If Roxana Saberi glances over her shoulder or nervously studies the faces of the people attending her speech Thursday in St. Paul, it's a reflexive action that comes from having spent five months in an Iranian prison.

Saberi, a former Miss North Dakota, had been in Iran working as a freelance reporter for six years when intelligence officers barged into her apartment one morning in January 2009 and accused her of espionage. The experience, which she describes in her book "Between Two Worlds," left her nerves permanently on edge.

"You never really get over it," she said. "They told me that they had agents all over the world and that they would be watching me. I don't know how much of that is true, but when I walk down a street, I look over my shoulder. I can't forget what happened."

International pressure led to her release in May 2009, but not until after she had been coerced into making a confession. If she didn't confess, she was told, she faced execution.

"Eventually, even my captors told me that they knew I wasn't spying," she said. "They dropped those charges, but then they fabricated something about me having a classified document. That's ridiculous; I never had anything like that. But they can do that with political prisoners. That's how they control them."

Saberi has been following with great interest the story of Sarah Shourd, the American hiker who recently was released from an Iranian prison. Asked what advice she'd give her, Saberi said, "It's going to take time [to get over the trauma]. A long time. She was in prison for a year. I was just there for 100 days. Plus, she had to leave behind her fiancé, Shane [Bauer], and their friend Josh [Fattal]. That's a tough situation."

No secrets

Saberi was doing research for a book about life in Iran when she was arrested. Her shock was heightened by the fact that she had been very open about her activities.

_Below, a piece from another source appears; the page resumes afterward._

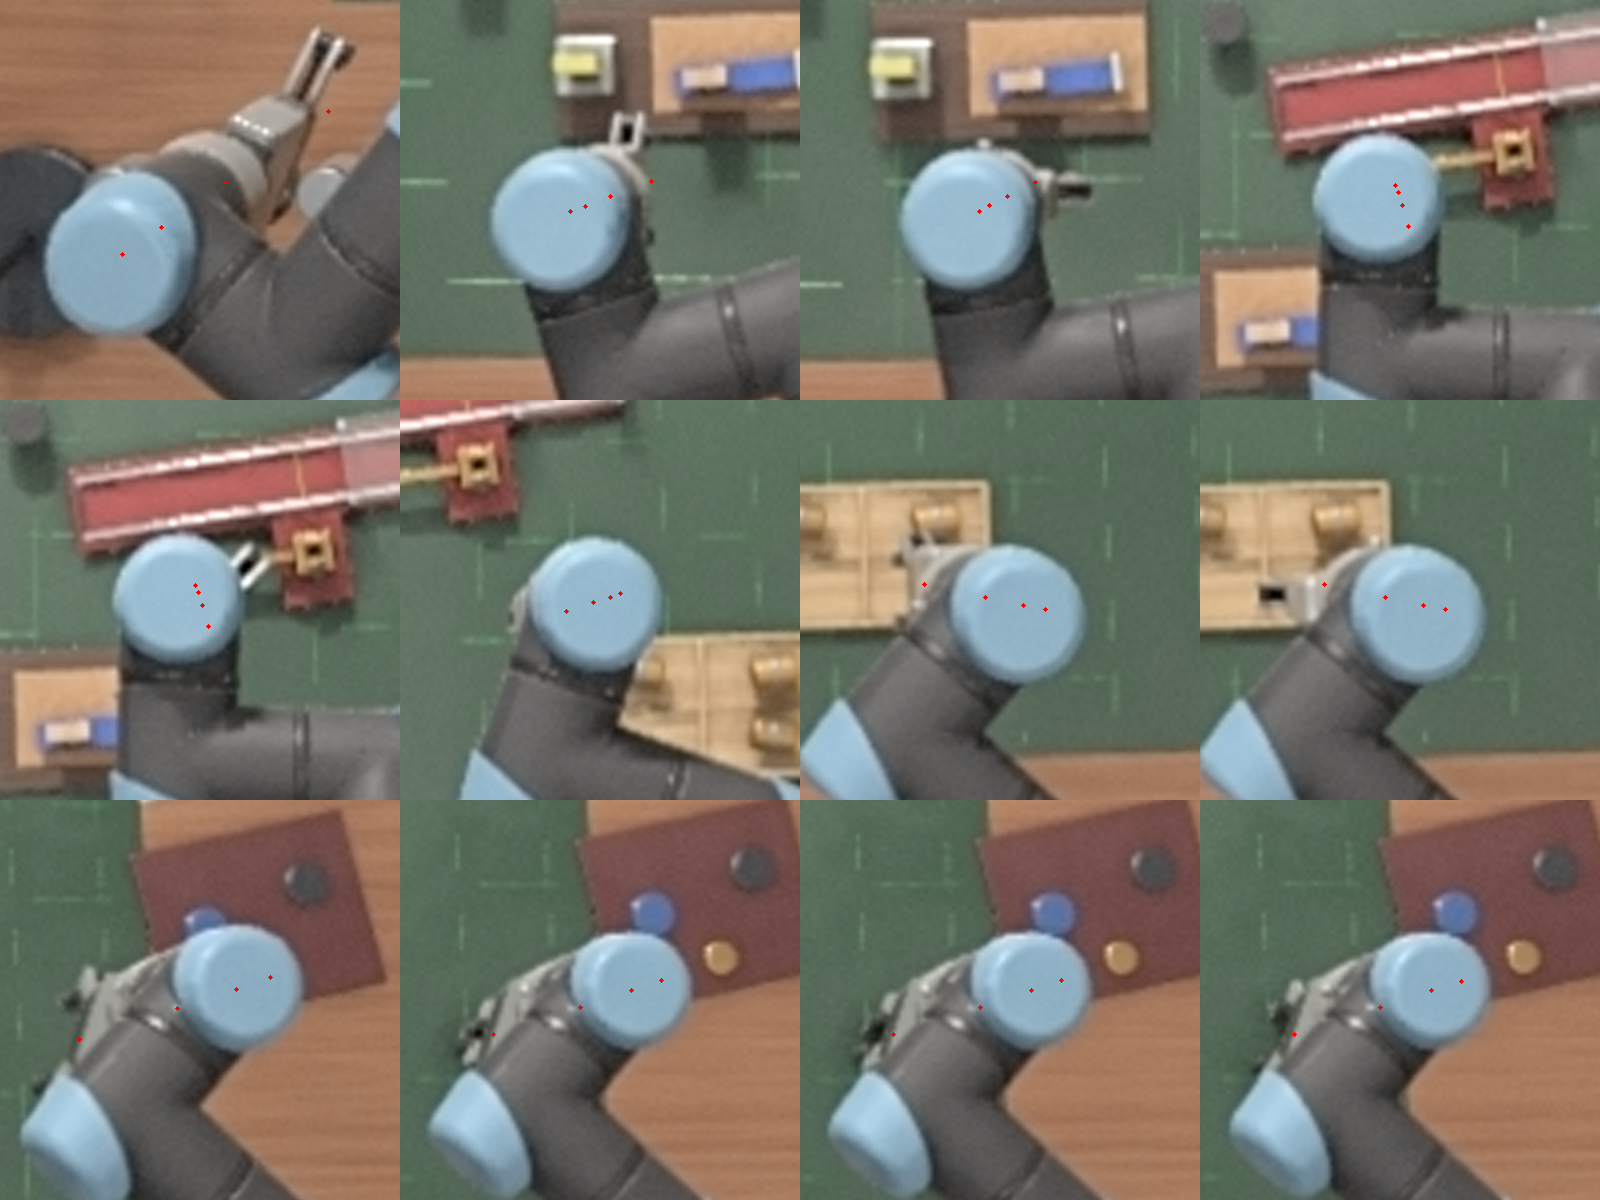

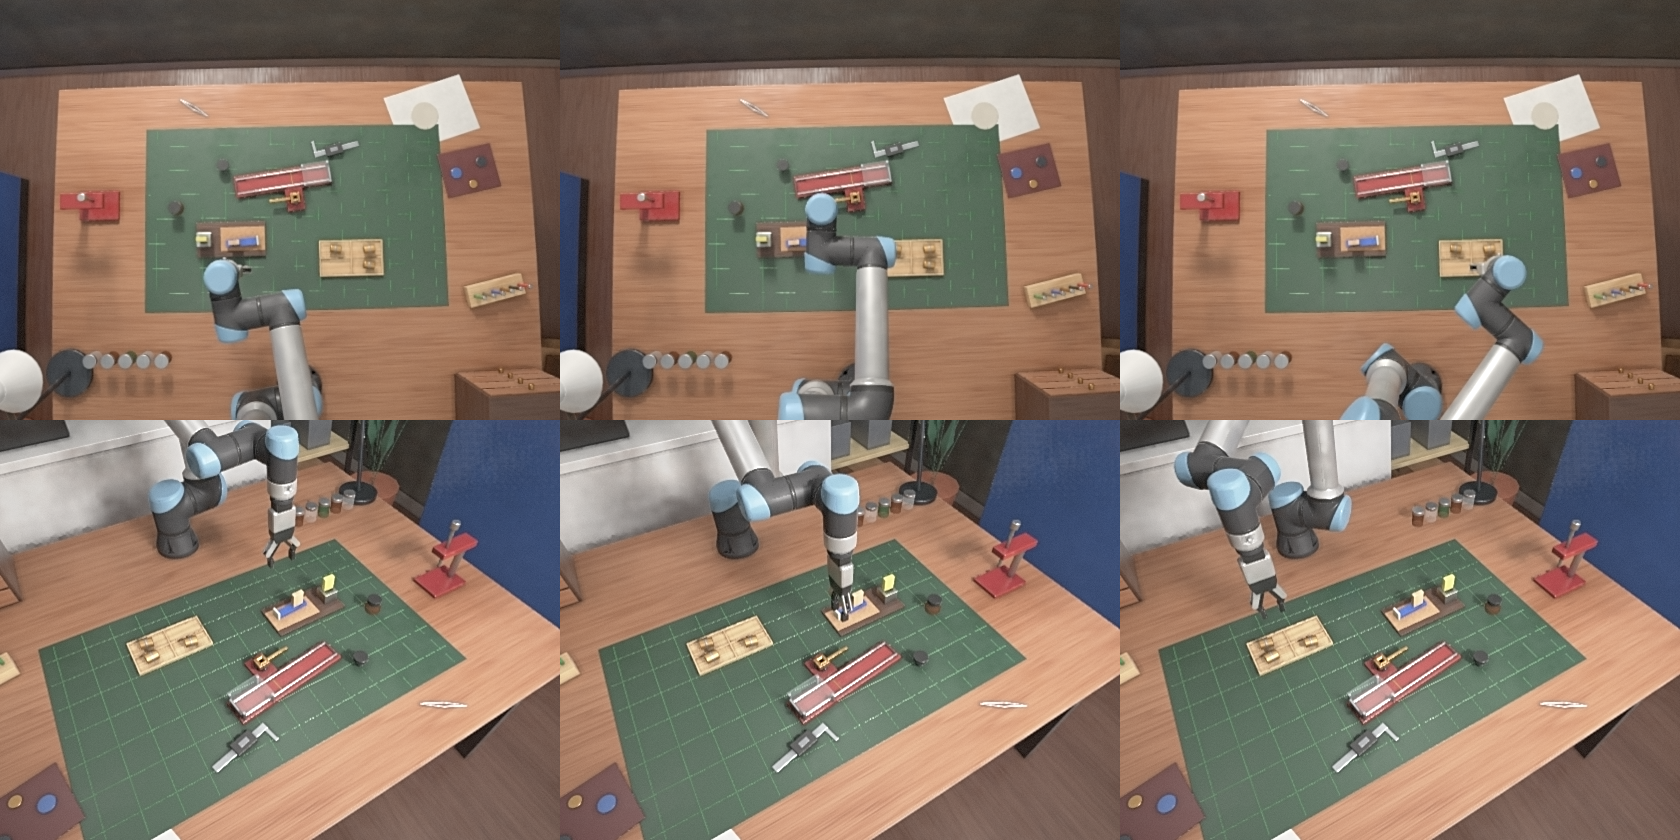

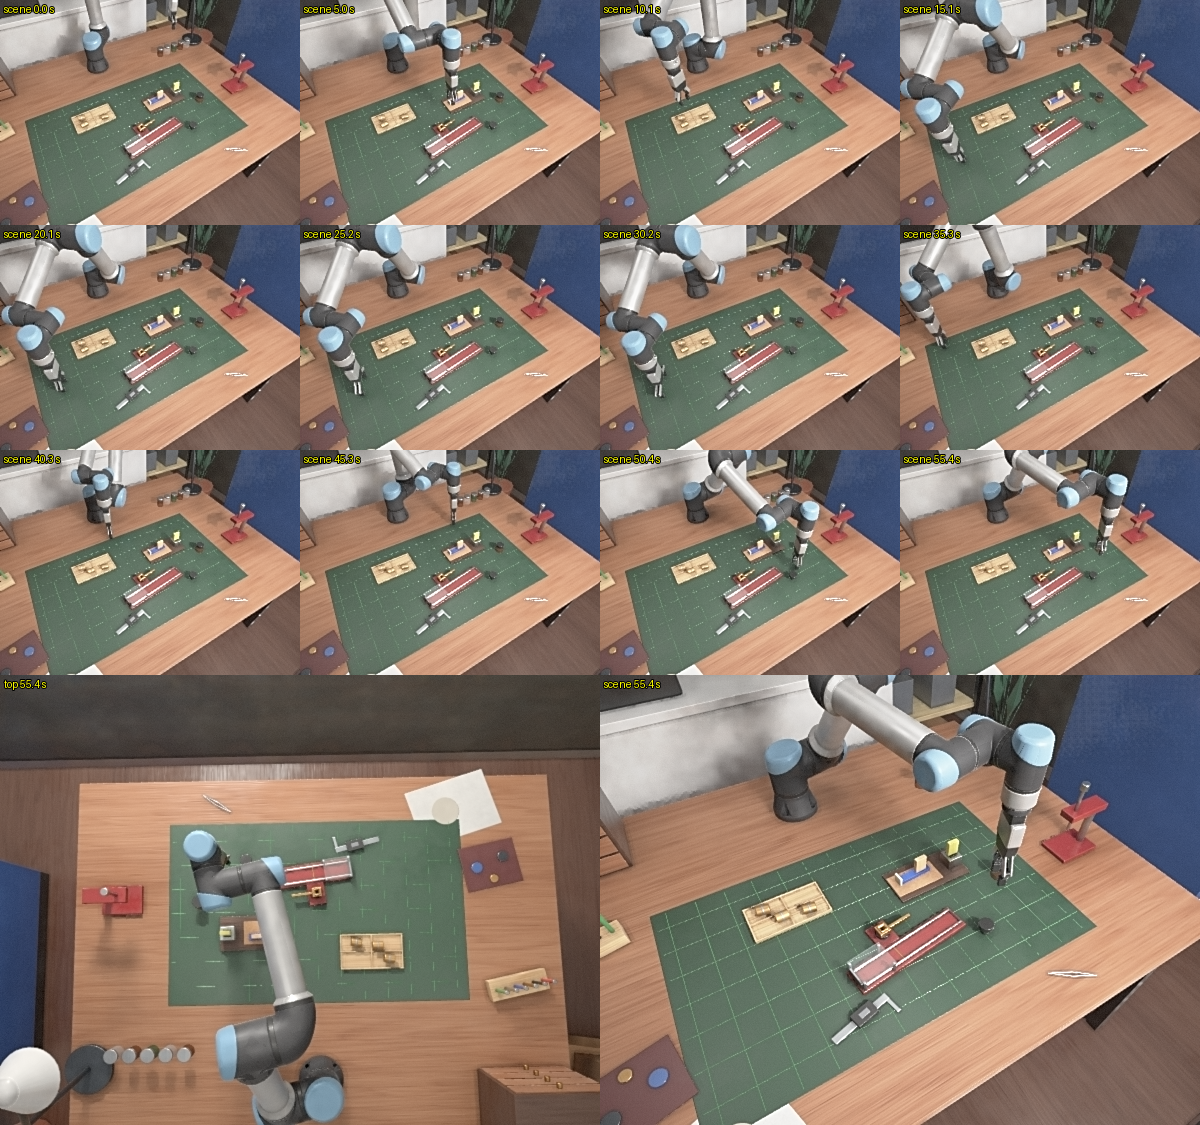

"I told everyone that I was writing a book about Iran that would be published in the United States," she said. "I wasn't keeping it secret."

Nonetheless, the police confiscated her notebooks, computer and computer flash drives. She eventually got most of it back.

"I think they realized that I had sent [e-mail] copies of everything in my computer to my mother in Fargo," she said.

Saberi still wants to write the book, for which she interviewed a cross-section of Iranians. But now that she's had a firsthand look at how the government can silence people it doesn't like, she's concerned about how the book might affect the people she interviewed.

"I certainly don't want to cause trouble for any of them," she said. "Before [writing the book], I need to get in touch with the people I interviewed and ask if it's OK if I use their names."

In the meantime, she is traveling around the world -- she was in Qatar earlier this week -- talking about the people she met while in prison.

"I met some amazing people, especially the women who dared to challenge the system," she said. "I want to do more to draw attention to the need for universal human rights."